| Summary | National Percentile | Rank vs Metro |
|---|---|---|
| Housing | 54th | Best |
| Demographics | 67th | Best |
| Amenities | 33rd | Good |
Multifamily Valuation
| Property Details | |
|---|---|
| Address | 7003 W Friendly Ave, Greensboro, NC, 27410, US |
| Region / Metro | Greensboro |
| Year of Construction | 2003 |
| Units | 20 |
| Transaction Date | 2016-08-18 |
| Transaction Price | $36,700,000 |
| Buyer | AGM AUTUMN PARK LLC |
| Seller | MID AMERICA APARTMENTS LP |
7003 W Friendly Ave Greensboro Multifamily Investment
Renter concentration and steady household formation nearby point to resilient tenant demand, according to WDSuite’s CRE market data, with 2003 construction offering competitive positioning versus older stock.
Situated in Greensboro’s inner suburb, the property benefits from an A-rated neighborhood that ranks 33 out of 245 metro neighborhoods—top quartile in the Greensboro–High Point market. Grocery and restaurant access trends above national averages, while pharmacies are reasonably accessible; parks, cafes, and childcare options are limited within the neighborhood footprint, signaling convenience for daily needs but fewer discretionary amenities.
Multifamily dynamics are supportive: the share of housing units that are renter-occupied is elevated (ranked 10 of 245), indicating a deep tenant base that can aid leasing and retention. Neighborhood occupancy is reported at 86.8%, and although it has softened in recent years, this submarket’s renter concentration provides a foundation for demand stability and day-to-day leasing velocity.

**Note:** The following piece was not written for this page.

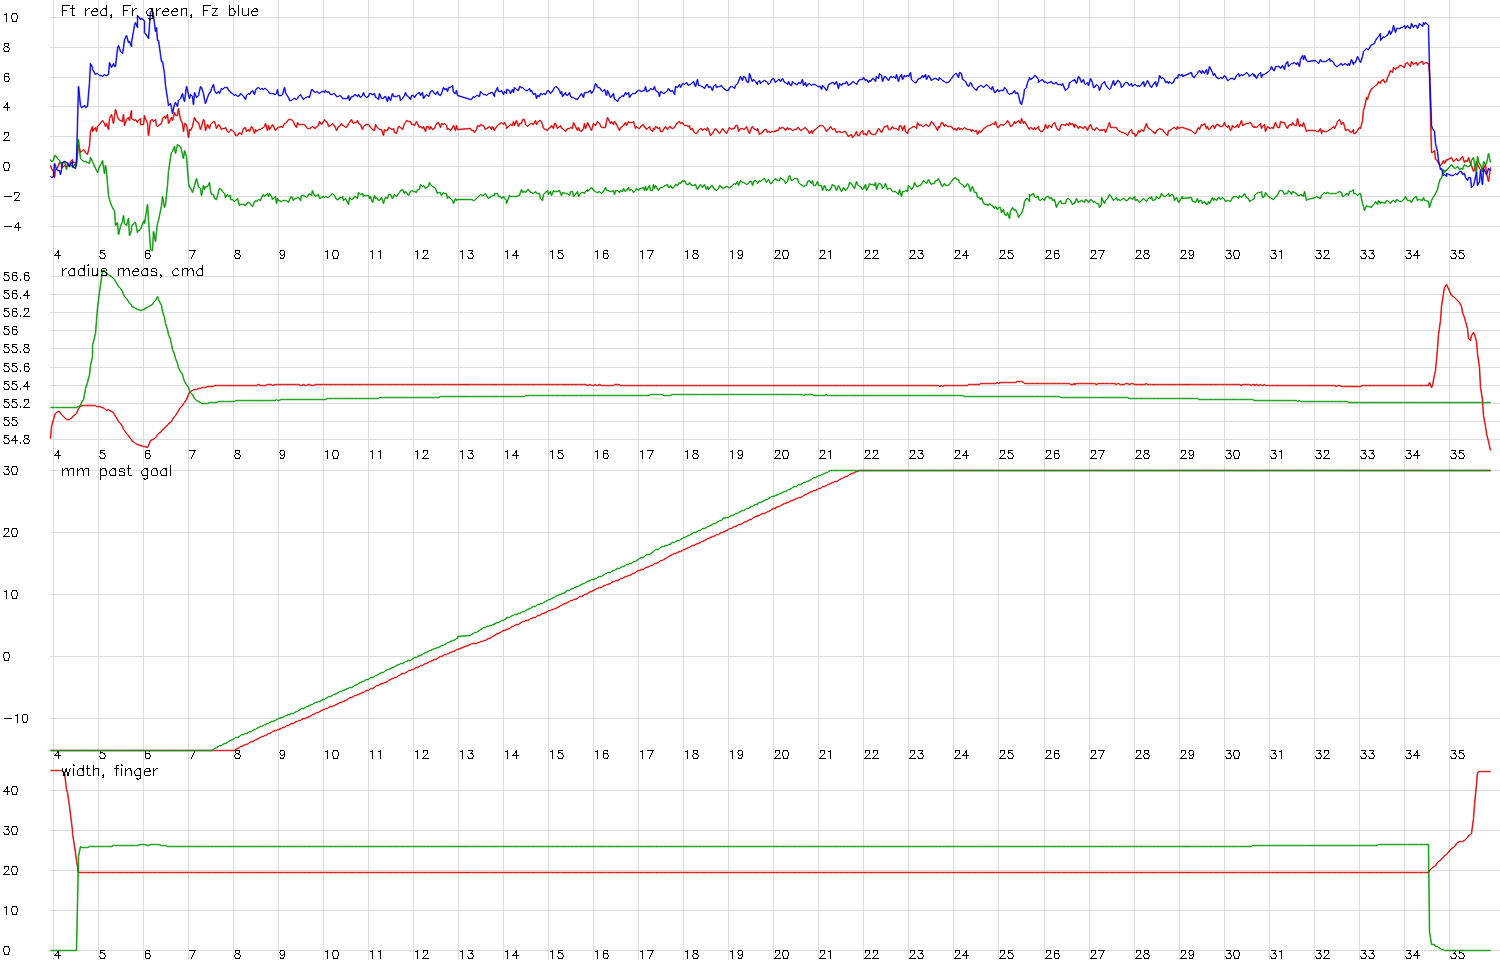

Within a 3-mile radius, demographics show smaller household sizes over time and a projected increase in households by the next five-year window, pointing to a broader renter pool even as population levels remain roughly flat. Median rents in the 3-mile area have risen over the past five years and are expected to continue climbing, which supports forward pricing power; operators should pair this with disciplined lease management given rent-to-income considerations noted for the neighborhood.
Home values in the neighborhood sit in a high-cost ownership context relative to incomes (high national percentile for value-to-income), which tends to reinforce multifamily reliance and supports renter retention. The 2003 vintage is newer than the neighborhood average year built (1994), positioning the asset competitively versus older stock while still warranting routine systems updates and selective modernization to maintain appeal.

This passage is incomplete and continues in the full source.